The report noted that in one experiment “deep learning methods accurately predicted multiple medical events, including in-hospital mortality and 30-day unplanned readmission,” and that it is critical to be on the forefront of developing new tools and systems to analyze the information available.

Researchers are finding that the social determinants of health, environmental factors that are not specifically health-related but which directly influence a person or population’s health outcomes, are incredibly important in developing precision healthcare approaches for patients.

While many determinants are captured in one way or another, there are no consistent standards for the data. Making SDOH data more readily available to health professionals through a common standard would allow practitioners to develop greater precision health approaches.

The value of massive datasets and the insights artificial intelligence can bring are already being recognized. Across Europe there is already a nascent framework for sharing anonymized data to allow machine learning to help researchers.

Greater insight driven by data sharing is critical to population health management, an industry that is expected to near $7 billion by 2022. Factors like AI-assisted research and greater collection of social determinant information can greatly help clinicians target both high- and low-risk populations for preventable and predictable health incidents with better data sharing and processing power.

Health data is accumulating at a brisk pace and shows no signs of slowing down. As large states like California begin to suggest common frameworks for sharing and researching this data, they are influencing a national conversation on how best to make patient data available securely, safely, and privately.
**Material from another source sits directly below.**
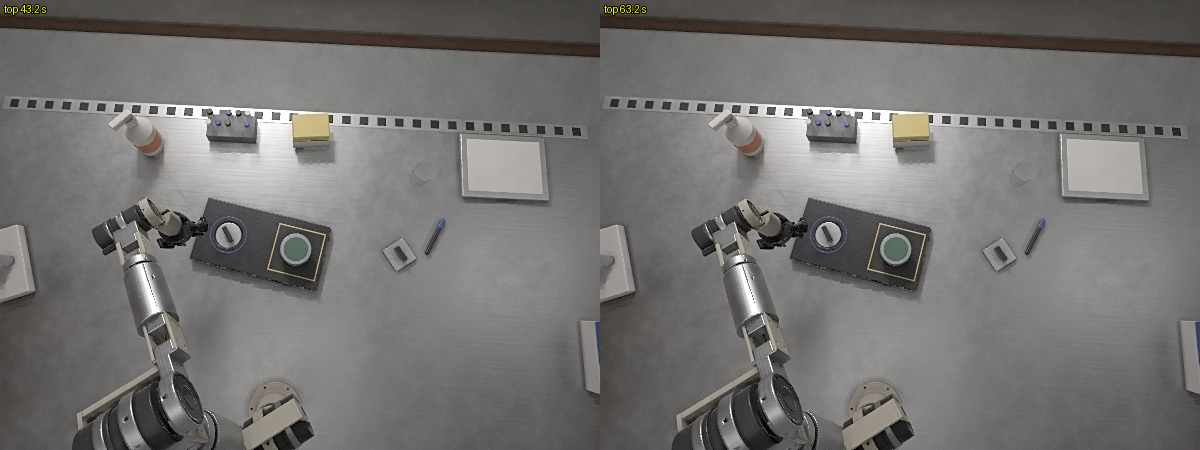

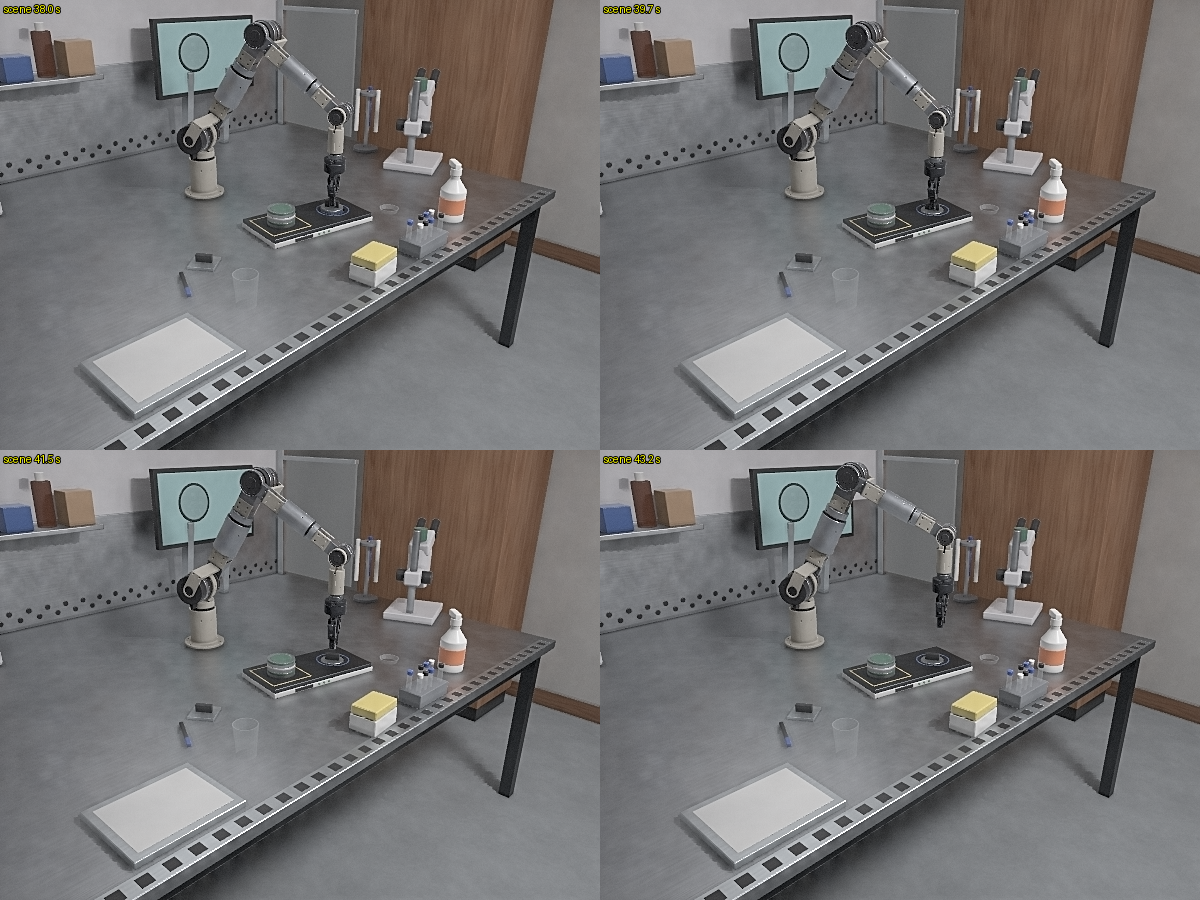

These efforts are mirrored around the world, and are the harbinger of a new age in precision health.

“We believe that much better integration of various data sources is possible (including the social, economic, and environmental data) and beneficial, and can be activated through state leadership,” the authors of the action plan wrote on Dec. 26 in a letter to outgoing California Gov. Jerry Brown.

“We recommend exploring the feasibility of a California Patient Record that gives all Californians the ability to access their complete health record, with the ability to contribute their ability to contribute their own data and share their record with any provider or researcher. We also recommend protections for patients when they do share that data.”

In addition, researchers suggested starting with a pilot project that “integrates the various components needed for precision medicine (e.g., technology tools, data integration and sharing, research and clinical partnership, patient-centered care) within a defined population.

“Piloting a precision medicine model of care for a high-needs population would serve the dual purposes of not only understanding precision medicine’s impact on patient outcomes, but also whether precision medicine can be a cost-effective model and reduce health disparities,” they explained.

Benjamin Harris is a Maine-based freelance writer and and former new media producer for HIMSS Media.